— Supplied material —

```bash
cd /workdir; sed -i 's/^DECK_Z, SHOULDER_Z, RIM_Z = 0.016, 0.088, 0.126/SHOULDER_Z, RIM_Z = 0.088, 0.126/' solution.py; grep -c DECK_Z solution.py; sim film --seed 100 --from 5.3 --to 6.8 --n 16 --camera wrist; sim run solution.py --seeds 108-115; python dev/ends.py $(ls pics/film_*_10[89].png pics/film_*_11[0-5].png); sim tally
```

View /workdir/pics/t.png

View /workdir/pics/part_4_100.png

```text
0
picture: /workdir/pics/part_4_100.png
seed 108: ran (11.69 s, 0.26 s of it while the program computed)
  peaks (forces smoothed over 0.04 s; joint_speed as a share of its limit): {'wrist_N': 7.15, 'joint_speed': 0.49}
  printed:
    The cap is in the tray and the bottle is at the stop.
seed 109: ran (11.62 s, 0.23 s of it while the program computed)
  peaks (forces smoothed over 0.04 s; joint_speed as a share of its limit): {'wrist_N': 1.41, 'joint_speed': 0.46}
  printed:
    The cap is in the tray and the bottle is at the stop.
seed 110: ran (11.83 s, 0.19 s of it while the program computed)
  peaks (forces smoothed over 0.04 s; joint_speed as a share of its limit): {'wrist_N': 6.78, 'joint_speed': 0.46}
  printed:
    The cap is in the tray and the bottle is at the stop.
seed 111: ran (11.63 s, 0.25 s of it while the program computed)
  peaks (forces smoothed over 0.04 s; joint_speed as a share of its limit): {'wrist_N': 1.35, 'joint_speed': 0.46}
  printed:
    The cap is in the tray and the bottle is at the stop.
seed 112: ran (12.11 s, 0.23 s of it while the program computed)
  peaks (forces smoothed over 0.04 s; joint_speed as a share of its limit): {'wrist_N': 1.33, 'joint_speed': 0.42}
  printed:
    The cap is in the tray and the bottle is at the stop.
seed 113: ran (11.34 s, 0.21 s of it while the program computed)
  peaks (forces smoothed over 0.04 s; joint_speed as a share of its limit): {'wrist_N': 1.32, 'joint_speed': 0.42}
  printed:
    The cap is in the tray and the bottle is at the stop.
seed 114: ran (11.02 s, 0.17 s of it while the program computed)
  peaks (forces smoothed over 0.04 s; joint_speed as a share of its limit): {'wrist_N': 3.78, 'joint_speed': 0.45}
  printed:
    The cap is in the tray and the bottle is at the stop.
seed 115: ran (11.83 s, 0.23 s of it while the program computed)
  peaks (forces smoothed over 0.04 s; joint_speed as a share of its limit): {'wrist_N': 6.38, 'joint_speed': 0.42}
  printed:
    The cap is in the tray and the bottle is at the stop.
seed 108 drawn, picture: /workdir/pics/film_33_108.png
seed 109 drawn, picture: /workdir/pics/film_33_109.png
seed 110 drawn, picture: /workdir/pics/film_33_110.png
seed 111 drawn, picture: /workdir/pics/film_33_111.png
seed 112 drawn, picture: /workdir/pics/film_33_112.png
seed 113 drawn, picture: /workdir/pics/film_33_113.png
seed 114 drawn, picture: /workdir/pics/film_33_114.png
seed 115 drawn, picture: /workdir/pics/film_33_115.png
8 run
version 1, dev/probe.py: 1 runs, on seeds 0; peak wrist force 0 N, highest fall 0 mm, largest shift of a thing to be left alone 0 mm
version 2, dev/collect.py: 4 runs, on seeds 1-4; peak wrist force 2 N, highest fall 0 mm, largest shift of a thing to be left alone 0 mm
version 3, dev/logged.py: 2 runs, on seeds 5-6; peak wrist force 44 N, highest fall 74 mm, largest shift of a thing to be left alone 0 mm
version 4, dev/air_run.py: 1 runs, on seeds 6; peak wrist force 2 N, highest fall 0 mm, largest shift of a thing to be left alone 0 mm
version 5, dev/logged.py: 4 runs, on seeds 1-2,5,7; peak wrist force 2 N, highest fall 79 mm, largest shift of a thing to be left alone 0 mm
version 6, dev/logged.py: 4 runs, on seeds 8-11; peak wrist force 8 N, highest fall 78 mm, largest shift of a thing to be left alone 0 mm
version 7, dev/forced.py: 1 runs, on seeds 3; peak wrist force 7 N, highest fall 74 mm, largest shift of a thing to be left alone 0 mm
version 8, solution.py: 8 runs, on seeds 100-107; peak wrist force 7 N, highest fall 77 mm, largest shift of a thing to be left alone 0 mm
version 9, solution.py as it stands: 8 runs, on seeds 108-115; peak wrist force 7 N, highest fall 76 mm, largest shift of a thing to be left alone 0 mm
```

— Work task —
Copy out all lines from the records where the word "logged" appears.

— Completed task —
version 3, dev/logged.py: 2 runs, on seeds 5-6; peak wrist force 44 N, highest fall 74 mm, largest shift of a thing to be left alone 0 mm
version 5, dev/logged.py: 4 runs, on seeds 1-2,5,7; peak wrist force 2 N, highest fall 79 mm, largest shift of a thing to be left alone 0 mm
version 6, dev/logged.py: 4 runs, on seeds 8-11; peak wrist force 8 N, highest fall 78 mm, largest shift of a thing to be left alone 0 mm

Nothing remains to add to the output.